- Born: Amy Joyce Godber 1906 Bedfordshire, England
- Died: 1999 (aged 92–93)
- Occupations: Archivist and local historian
- Employer(s): Oxford University Press, Institute of Historical Research
- Organization(s): Bedfordshire Historical Record Society, Society of Archivists, British Records Association
- Known for: History of Bedfordshire 1066–1888 (1969)
- Relatives: William Godber (brother), George Godber (brother), Joseph Godber (brother)

= Joyce Godber =

English local historian

Joyce Godber (1906–1999) was an English local historian, the county archivist of Bedfordshire and the author of a number of books about the history of that county.

==Biography==
Christened Amy Joyce Godber, Godber was born in 1906, in Bedfordshire. She was the daughter of Isaac Godber and Bessie Godber. She had six brothers: agricultural expert William Godber, physician and Chief Medical Officer George Godber, rubber plantation owner John Godber, council executive Geoffrey Godber, Conservative party politician Joseph Godber, and Frank Godber.

Godber studied for a history degree and briefly worked as a teacher. She was employed by the Oxford University Press before becoming assistant secretary at the Institute of Historical Research. She subsequently became clerk of the records and county archivist for Bedfordshire, where she oversaw the planning of a new repository in the County Hall, now known as Borough Hall and expanded the number staff working in the archives. She retired in 1968 and was succeeded as archivist by her colleague Patricia Bell.

Godber was editor of the publications of the Bedfordshire Historical Record Society from 1945 to 1977. She was also an active member of the Society of Archivists and the British Records Association.
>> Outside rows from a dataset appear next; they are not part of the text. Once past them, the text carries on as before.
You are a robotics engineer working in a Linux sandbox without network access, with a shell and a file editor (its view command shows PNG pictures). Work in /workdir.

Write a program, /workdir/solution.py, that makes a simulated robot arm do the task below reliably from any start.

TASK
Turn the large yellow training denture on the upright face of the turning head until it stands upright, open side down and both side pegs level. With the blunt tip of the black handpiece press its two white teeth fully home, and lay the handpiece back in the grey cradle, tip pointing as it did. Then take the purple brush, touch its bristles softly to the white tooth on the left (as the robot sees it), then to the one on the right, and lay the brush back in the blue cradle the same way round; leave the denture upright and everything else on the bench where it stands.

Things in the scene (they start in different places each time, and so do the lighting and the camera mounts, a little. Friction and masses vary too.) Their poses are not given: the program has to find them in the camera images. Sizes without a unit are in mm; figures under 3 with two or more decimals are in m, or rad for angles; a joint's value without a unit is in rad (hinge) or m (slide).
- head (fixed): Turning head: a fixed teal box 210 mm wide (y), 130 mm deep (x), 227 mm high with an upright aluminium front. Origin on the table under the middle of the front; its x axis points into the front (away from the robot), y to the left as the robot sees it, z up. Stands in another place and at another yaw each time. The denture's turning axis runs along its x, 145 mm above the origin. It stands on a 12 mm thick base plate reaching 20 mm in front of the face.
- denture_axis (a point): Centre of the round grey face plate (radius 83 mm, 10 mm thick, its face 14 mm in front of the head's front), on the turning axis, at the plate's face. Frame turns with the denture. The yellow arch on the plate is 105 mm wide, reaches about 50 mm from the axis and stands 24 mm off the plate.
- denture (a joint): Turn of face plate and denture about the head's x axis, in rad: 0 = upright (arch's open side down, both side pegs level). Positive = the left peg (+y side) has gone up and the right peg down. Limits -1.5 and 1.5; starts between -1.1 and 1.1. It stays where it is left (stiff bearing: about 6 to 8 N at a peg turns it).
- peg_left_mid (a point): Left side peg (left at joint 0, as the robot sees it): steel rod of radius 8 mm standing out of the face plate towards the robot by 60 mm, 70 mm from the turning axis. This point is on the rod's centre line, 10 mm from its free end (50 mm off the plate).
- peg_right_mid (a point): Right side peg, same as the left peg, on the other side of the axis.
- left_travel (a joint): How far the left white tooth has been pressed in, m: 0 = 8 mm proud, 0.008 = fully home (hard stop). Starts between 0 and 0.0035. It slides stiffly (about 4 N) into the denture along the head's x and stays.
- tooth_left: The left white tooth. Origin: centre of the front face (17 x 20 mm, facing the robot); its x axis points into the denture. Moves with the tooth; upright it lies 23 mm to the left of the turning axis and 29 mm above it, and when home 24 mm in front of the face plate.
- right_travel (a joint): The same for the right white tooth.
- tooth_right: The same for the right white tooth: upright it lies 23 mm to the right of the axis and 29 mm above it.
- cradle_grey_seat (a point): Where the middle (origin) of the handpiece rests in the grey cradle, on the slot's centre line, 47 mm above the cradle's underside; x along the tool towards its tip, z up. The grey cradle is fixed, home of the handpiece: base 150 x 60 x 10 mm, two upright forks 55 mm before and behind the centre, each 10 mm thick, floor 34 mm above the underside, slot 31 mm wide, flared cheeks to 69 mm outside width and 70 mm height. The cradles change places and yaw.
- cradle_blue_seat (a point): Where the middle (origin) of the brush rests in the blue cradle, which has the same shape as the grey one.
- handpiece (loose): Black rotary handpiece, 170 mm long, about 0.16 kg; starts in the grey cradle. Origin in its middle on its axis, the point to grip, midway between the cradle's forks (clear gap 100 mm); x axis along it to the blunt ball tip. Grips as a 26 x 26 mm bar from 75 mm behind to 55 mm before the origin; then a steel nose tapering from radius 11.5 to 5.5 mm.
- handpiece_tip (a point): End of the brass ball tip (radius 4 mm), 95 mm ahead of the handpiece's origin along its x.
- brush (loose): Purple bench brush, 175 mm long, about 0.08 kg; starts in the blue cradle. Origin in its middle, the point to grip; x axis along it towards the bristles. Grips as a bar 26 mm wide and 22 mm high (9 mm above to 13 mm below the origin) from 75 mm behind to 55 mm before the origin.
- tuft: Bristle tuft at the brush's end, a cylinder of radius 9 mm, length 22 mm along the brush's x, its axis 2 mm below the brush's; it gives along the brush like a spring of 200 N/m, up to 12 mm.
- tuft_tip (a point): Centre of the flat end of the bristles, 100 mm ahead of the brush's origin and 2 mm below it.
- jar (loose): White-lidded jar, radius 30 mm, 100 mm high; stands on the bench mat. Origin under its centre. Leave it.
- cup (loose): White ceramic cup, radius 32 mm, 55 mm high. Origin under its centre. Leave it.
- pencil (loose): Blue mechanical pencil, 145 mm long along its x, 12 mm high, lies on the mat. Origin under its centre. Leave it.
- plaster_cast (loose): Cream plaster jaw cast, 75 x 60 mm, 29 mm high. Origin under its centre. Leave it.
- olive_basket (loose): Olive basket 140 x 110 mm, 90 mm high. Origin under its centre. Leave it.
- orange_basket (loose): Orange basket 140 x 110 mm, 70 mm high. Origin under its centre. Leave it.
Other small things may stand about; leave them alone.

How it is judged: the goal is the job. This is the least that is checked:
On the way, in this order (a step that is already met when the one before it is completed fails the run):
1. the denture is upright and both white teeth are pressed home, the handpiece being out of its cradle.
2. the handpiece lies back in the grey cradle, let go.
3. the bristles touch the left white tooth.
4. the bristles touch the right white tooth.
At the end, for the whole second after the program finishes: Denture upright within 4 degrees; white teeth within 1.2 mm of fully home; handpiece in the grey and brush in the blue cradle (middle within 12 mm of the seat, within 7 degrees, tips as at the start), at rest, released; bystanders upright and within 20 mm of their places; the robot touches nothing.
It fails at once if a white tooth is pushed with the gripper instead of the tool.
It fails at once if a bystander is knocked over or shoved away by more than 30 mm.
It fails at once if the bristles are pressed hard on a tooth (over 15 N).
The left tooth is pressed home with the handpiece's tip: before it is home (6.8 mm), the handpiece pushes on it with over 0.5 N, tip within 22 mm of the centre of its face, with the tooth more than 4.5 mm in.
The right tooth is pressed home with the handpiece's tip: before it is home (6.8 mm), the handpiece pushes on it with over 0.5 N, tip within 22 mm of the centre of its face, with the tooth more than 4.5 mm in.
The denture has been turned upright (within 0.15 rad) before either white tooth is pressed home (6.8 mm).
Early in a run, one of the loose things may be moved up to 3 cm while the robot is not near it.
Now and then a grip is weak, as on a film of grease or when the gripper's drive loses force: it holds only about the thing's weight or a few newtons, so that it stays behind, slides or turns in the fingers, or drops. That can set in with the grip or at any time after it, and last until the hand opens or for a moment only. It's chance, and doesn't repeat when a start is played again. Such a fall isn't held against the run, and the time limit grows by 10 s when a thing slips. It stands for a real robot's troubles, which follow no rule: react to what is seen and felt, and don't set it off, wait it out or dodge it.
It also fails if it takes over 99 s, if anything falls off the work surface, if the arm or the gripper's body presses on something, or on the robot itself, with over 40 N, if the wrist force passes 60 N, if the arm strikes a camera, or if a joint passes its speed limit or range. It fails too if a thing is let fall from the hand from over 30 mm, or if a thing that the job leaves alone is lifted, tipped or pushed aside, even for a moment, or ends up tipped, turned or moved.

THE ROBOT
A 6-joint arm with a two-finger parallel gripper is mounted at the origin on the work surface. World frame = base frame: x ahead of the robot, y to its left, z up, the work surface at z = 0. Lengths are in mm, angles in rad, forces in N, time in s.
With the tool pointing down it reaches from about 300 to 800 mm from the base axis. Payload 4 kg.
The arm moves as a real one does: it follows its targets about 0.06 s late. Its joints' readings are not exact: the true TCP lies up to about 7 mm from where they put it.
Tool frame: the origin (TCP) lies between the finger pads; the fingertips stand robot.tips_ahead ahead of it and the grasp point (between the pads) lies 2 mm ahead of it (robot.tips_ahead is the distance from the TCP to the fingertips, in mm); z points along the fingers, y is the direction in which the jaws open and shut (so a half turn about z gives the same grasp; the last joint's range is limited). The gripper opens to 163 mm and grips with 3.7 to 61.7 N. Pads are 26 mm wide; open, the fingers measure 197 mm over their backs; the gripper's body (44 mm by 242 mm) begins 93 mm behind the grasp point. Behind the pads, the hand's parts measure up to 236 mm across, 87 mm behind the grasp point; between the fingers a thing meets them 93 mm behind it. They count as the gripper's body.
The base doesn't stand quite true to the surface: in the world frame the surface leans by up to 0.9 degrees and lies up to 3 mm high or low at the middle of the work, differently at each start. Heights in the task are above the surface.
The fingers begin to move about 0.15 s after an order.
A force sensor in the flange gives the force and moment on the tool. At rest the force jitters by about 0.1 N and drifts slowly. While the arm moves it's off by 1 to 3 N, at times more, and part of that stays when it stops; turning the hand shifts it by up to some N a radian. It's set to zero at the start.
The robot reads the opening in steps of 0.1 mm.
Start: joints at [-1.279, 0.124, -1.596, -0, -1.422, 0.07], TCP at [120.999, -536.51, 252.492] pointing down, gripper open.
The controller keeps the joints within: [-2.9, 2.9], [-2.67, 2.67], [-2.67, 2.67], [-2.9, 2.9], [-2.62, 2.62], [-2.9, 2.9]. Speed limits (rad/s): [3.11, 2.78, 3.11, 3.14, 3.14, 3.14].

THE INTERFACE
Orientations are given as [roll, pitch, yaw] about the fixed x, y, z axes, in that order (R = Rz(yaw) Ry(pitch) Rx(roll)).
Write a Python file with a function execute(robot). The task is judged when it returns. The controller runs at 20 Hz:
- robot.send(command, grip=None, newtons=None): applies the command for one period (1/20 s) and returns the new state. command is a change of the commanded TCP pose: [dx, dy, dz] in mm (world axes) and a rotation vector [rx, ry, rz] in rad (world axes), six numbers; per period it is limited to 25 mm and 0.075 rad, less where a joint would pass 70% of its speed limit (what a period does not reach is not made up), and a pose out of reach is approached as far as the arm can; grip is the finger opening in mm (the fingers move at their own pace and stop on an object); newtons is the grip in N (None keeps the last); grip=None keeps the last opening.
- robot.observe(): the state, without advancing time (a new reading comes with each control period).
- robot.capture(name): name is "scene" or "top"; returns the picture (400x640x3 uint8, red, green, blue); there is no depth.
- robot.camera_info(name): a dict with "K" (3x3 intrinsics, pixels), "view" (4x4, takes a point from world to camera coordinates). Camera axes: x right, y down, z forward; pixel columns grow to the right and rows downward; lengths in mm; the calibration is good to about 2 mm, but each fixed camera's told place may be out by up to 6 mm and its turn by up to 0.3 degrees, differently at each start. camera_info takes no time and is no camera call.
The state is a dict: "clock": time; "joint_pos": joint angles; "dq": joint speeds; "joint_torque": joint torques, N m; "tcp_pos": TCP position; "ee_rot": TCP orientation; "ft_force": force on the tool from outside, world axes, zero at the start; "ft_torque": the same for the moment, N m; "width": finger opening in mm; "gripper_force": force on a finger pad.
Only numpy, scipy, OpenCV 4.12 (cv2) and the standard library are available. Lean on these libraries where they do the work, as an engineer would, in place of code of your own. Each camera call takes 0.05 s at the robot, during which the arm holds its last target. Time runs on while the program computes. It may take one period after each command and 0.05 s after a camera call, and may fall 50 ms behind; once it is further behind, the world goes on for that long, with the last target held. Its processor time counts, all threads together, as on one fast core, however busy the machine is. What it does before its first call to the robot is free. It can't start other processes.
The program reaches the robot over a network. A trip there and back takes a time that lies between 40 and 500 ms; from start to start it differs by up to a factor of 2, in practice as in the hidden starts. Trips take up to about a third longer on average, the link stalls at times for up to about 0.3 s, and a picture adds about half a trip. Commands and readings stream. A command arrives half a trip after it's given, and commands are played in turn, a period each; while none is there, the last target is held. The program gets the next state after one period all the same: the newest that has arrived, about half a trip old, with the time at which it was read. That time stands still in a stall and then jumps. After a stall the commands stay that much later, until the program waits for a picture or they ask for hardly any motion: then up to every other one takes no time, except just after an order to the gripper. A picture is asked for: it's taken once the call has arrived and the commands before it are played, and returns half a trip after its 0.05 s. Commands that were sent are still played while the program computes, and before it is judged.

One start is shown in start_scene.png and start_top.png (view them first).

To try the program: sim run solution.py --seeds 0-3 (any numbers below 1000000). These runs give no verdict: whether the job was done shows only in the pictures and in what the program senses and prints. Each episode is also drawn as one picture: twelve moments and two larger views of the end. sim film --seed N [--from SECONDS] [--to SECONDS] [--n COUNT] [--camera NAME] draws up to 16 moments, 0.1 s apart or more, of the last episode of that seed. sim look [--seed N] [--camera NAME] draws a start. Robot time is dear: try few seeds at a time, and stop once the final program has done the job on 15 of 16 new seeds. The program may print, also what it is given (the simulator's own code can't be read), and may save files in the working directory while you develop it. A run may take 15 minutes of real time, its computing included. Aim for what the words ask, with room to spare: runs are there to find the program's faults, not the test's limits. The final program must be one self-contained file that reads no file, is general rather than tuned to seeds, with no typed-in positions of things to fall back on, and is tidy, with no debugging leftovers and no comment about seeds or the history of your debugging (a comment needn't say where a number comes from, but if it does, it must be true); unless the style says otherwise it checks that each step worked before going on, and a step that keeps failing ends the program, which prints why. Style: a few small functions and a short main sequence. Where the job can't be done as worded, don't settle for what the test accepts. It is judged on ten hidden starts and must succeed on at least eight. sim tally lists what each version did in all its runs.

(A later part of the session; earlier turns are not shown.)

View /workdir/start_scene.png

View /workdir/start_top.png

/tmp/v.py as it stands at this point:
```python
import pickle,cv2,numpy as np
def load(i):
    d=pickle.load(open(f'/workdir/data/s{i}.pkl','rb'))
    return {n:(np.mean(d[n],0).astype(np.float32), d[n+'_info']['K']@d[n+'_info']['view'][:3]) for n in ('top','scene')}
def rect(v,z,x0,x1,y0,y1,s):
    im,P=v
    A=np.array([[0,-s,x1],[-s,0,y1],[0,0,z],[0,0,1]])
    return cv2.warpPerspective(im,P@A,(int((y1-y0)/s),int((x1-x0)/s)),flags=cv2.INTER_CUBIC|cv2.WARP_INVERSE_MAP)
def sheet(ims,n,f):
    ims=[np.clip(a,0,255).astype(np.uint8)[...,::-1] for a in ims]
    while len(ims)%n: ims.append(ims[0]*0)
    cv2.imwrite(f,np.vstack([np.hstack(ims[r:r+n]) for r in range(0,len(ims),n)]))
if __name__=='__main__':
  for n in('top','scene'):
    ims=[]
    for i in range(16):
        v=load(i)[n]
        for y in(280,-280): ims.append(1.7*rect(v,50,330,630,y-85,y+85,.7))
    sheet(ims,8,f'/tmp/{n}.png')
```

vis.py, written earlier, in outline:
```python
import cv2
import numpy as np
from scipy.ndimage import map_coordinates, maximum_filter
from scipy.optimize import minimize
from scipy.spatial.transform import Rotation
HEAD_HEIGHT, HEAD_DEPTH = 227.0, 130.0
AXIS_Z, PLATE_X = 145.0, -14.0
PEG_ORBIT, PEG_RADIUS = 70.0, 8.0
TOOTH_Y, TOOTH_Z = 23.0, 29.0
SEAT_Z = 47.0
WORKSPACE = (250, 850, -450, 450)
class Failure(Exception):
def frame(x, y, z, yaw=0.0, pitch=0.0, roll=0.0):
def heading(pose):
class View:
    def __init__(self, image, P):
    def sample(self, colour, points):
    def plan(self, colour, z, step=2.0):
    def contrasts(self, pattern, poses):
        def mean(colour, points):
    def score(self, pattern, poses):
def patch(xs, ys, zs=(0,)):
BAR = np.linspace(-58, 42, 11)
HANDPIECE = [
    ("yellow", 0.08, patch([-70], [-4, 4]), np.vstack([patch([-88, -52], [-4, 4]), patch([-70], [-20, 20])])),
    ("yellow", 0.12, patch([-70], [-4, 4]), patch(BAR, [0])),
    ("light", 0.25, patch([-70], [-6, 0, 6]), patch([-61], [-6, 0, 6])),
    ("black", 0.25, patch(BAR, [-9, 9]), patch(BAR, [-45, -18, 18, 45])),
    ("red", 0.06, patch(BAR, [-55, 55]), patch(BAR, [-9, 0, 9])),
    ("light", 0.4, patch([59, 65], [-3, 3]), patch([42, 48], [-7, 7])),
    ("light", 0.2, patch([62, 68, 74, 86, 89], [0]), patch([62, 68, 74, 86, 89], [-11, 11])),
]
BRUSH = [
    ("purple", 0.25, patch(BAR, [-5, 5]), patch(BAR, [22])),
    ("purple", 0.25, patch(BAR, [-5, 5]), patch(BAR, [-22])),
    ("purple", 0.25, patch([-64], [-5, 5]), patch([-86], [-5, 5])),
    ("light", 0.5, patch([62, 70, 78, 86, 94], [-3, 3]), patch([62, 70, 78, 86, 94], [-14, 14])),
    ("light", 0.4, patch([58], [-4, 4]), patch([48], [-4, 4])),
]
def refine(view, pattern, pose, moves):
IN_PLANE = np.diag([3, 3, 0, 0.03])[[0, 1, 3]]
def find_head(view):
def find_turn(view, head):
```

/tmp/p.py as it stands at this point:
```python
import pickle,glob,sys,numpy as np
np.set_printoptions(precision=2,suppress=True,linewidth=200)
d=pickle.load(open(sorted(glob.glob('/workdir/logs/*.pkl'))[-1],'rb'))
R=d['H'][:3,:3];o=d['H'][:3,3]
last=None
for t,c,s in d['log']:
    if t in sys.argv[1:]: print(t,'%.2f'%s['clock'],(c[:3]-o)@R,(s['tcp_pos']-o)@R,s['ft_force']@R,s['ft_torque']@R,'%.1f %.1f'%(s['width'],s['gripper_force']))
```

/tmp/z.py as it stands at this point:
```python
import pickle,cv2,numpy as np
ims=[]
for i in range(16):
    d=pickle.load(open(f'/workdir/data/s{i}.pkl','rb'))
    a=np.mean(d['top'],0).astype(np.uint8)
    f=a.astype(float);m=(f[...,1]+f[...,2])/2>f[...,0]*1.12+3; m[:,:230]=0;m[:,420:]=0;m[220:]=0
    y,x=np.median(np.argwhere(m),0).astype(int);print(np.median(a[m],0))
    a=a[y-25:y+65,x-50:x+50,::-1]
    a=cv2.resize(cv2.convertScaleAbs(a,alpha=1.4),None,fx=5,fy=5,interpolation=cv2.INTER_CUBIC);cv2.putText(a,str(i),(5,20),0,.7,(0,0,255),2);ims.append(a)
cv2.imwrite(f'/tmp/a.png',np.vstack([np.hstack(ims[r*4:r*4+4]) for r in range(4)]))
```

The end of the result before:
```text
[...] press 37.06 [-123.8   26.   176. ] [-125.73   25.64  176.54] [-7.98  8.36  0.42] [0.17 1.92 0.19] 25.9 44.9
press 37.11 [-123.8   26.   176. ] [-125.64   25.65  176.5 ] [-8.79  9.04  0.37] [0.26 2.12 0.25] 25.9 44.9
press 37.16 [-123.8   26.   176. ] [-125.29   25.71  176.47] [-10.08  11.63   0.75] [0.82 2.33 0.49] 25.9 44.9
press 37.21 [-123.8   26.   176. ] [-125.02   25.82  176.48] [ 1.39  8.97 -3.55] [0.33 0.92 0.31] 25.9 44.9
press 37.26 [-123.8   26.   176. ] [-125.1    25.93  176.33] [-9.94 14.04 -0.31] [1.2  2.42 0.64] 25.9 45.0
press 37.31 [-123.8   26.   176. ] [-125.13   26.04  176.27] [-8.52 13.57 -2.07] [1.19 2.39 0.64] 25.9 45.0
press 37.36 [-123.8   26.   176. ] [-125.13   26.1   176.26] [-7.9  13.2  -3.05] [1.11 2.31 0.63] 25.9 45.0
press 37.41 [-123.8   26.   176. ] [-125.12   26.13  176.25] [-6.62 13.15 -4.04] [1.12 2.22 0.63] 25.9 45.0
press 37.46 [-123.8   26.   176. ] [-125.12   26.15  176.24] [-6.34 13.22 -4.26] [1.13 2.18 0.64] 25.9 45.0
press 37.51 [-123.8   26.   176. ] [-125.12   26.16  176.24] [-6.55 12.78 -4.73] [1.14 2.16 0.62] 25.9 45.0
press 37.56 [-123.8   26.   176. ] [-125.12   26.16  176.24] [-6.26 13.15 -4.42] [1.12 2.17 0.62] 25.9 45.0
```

Godber's major work was her History of Bedfordshire 1066–1888 (1969). Among her other publications was a history of the local Quaker religious movement: Friends in Bedfordshire and West Hertfordshire and a history of charity the Harpur Trust.

Godber died in 1999.

==Selected publications==
- The Cartulary of Newnham Priory. 2 volumes. Bedford: Bedfordshire Historical Record Society, 1963–1964.
- The Oakley Hunt. Bedford: Bedfordshire Historical Record Society, 1965.
- History of Bedfordshire, 1066–1888. Bedford: Bedfordshire County Council, 1969.
- John Bunyan of Bedfordshire. Bedford: Bedfordshire County Council, 1972.
- The Harpur Trust, 1552-1973. Bedford: Harpur Trust, 1973.
- Friends in Bedfordshire and West Hertfordshire. Willington: Joyce Godber, 1975.
- John Howard the Philanthropist. Bedford: Bedfordshire County Council, 1977.
- The Story of Bedford: an outline history. Luton: White Crescent Press, 1978.